The Central Bank submits to the National Assembly the draft of the main directions of the state monetary policy for the next fiscal year until October 1 of the current year. This draft is also sent to the President of Azerbaijan and the Government of the Republic of Azerbaijan. Projects of targeted programs financed by the state budget at the National Assembly are reviewed and adopted simultaneously with the draft law on state budget. The President of Azerbaijan submits to the National Assembly the draft law on making amendments and additions to the law on the state budget.

== Local Budgets ==
Local budgets are the budget of municipalities (administrative districts, cities, settlements, villages). It is a serious financial document reflecting the real goals and objectives of the municipality. Formation, approval, and execution of local budgets are carried out by local self-governance bodies. Municipalities provided with subsidies from the state budget should submit the local draft budget to the relevant executive authority (Ministry of Finance of the Republic of Azerbaijan) until 1 May, together with the relevant documents and information.

== Use of budget ==
The following budget of expenditures and sources are financed by the state budget of the Republic of Azerbaijan:

- Ensuring the activities of the National Assembly of the President of the Republic of Azerbaijan, the Chamber of Accounts, the Central Election Commission and the Central Executive Authorities;
- The Judicial Power and Prosecutor's Office
- Implementation of international activities which are important for state
- Ensuring national defense, national security of the state, the functioning of the military complex
- Repayment of the state debt of the Republic of Azerbaijan
- Holding elections and referendums;
- Implementation of the state investment program;
- State support of industrial areas;
- Conducting Scientific Research;
- Environmental Protection;
- Elimination of consequences of emergency situations;
- Development of market infrastructure;
- Organization of mass media;
- Financial assistance to local budgets;
- Other expenditures within the competence of state and municipal bodies, etc.

== List of budgets ==
The following table shows the state budget of the Republic by the years.

Budget of Republic
| Years | Revenue | Expenditure | Surplus/Deficit | Sources |
|---|---|---|---|---|
| 2011 | 12 061 000,0 | 12 748 000,0 | -687 000,0 |  |
| 2012 | 16 438 000,0 | 17 072 000,0 | -634 000,0 |  |
| 2013 | 19 159 000,0 | 19 850 000,0 | -691 000,0 |  |
| 2014 | 18 384 000,0 | 20 063 000,0 | -1 679 000,0 |  |
| 2015 | 19 438 000,0 | 21 100 000,0 | -1 662 000,0 |  |
| 2016 | 16 822 000.0 | 18 495 000,0 | -1 673 000,0 |  |
| 2017 | 16 255 000,0 | 16 900 000,0 | -645 000,0 |  |
| 2018 | 20 127 000,0 | 21 047 000,0 | -920 000,0 |  |
| 2019 | 23 168 000.0 | 25 190 000.0 | -2 022 000,0 |  |

== Nakhchivan Autonomous Republic ==
The budget system of the Nakhchivan Autonomous Republic is determined by the Constitutions of the Azerbaijan Republic and the Nakhchivan Autonomous Republic, the law on the budget system, as well as other legislative acts.
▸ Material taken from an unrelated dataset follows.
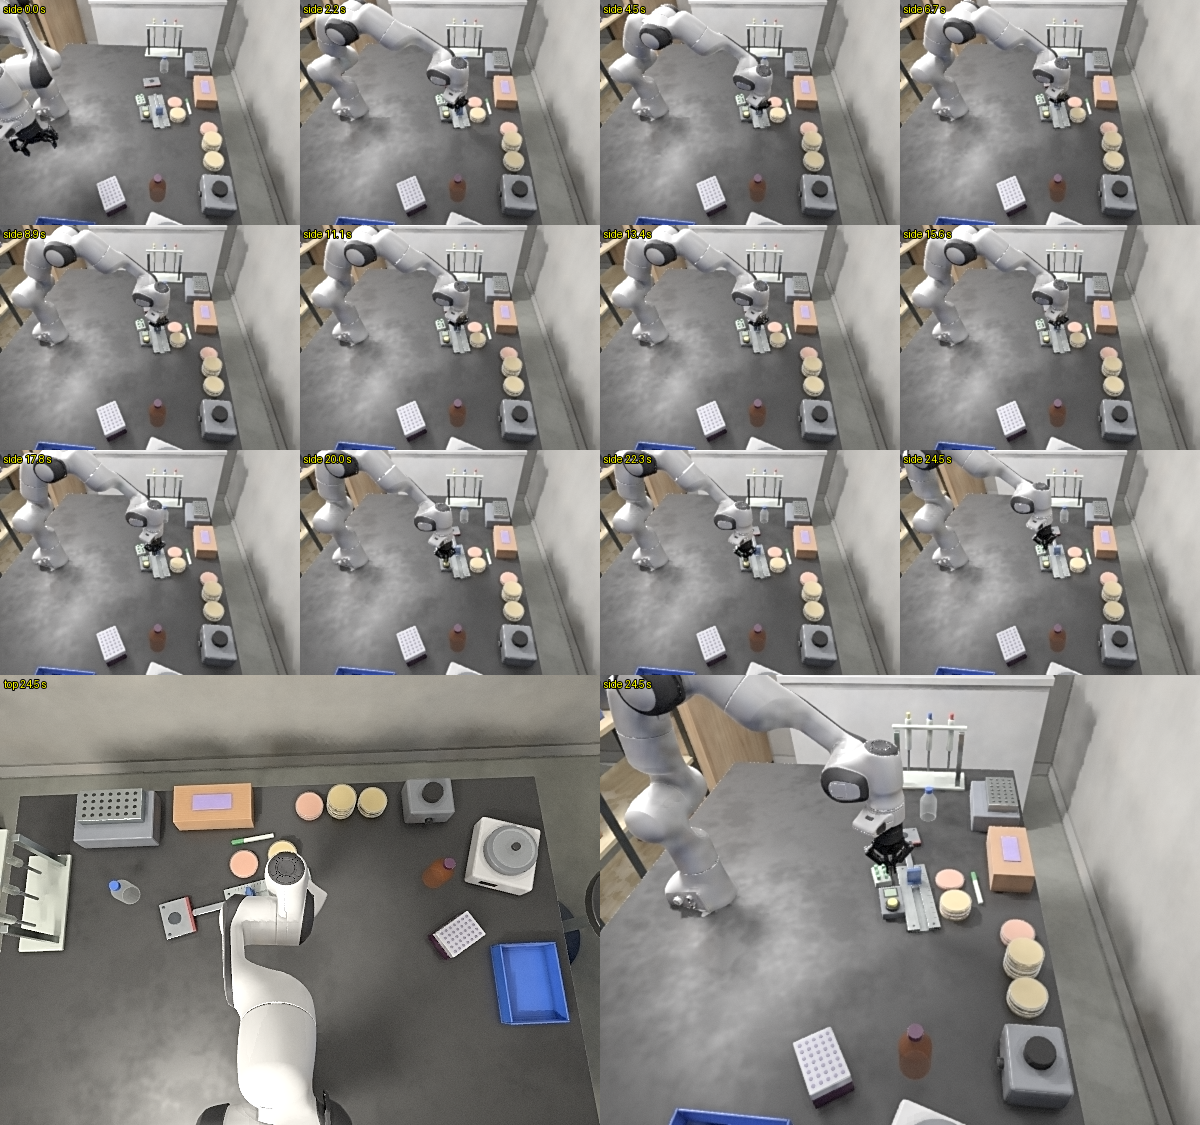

The Cabinet of Ministers of the Nakhchivan Autonomous Republic draws up the budget of the autonomous republic and submits it for approval to the Supreme Assembly of Nakhchivan. The budget is also executed by the Cabinet of Ministers of the Nakhchivan Autonomous Republic.

The budget is formed at the expense of taxes and duties, which are determined by the Tax Code of Azerbaijan and other payments. Budget funds are used to implement social and economic programs, finance activities for the development of the region and improve the welfare of the population.